Sin embargo, la CPI tiene una laguna, ya que su jurisdicción aún no se extiende al crimen de agresión perpetrado en el territorio de Ucrania. ¿Por qué no crear un tribunal penal internacional dedicado a investigar a Putin y sus acólitos por este crimen? Después de todo, fue un jurista soviético, Aron Trainin, quien hizo gran parte del trabajo de campo para introducir los “crímenes contra la paz” en el derecho internacional.

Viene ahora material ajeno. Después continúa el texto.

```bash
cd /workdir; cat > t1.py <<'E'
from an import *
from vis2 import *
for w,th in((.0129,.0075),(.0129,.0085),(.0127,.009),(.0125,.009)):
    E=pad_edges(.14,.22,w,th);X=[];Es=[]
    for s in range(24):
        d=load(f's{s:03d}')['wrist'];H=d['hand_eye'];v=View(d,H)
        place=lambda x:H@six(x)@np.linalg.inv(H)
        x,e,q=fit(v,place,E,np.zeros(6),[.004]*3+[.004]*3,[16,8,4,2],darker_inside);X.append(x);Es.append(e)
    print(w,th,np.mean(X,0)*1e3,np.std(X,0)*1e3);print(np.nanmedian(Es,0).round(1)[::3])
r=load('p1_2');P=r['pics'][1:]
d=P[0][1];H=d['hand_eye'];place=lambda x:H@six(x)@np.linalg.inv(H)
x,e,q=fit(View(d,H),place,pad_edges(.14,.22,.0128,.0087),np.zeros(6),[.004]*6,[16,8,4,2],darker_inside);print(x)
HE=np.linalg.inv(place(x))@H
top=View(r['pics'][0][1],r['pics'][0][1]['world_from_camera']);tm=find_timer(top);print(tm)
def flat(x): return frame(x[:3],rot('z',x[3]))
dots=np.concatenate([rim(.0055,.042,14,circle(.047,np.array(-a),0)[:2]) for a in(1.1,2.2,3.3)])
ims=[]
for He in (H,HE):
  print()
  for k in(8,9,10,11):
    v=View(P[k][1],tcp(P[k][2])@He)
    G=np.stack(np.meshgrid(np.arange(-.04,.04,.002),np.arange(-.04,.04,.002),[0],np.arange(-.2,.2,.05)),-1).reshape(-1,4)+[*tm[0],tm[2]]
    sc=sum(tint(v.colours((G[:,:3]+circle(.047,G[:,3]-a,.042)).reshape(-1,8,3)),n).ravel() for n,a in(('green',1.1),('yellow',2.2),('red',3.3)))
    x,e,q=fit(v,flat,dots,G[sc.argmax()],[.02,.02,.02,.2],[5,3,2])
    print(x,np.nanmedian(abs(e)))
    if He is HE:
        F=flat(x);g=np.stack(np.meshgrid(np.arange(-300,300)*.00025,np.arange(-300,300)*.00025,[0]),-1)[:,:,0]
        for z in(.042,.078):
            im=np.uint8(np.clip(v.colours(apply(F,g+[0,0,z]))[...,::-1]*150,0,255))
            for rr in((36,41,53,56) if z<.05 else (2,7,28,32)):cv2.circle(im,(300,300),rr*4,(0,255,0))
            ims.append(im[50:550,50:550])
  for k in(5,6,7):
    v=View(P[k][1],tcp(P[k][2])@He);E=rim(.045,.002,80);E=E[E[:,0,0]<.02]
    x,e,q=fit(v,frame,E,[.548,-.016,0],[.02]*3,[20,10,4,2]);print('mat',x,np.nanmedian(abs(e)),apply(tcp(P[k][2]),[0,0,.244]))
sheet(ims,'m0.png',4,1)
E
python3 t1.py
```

Como ha señalado Francine Hirsch en su libro Soviet Judgment at Nuremberg, fueron en gran medida las ideas de Trainin las que convencieron a los estadounidenses y a los británicos para que incluyeran los “crímenes contra la paz” en el Estatuto de Núremberg y en los autos de acusación contra los alemanes enjuiciados.
Putin conoce muy bien todo lo relacionado con Núremberg: su hermano mayor murió cuando tenía dos años en el sitio de Leningrado, y él da la impresión de ser un defensor de la famosa sentencia de 1946. Hace tres años reprendió al Parlamento Europeo por poner en duda las conclusiones del Tribunal: que el origen de todo aquel horror estuvo en la “traición de Múnich”, que permitió la anexión de territorios checos con la vana esperanza de apaciguar a Hitler.
No es posible apaciguar a Putin. Chechenia, Georgia, Crimea y ahora toda Ucrania. Y así sucesivamente. Que recoja lo que ha sembrado, incluido el legado de Núremberg. Que se le investigue personalmente por este crimen tan espantoso.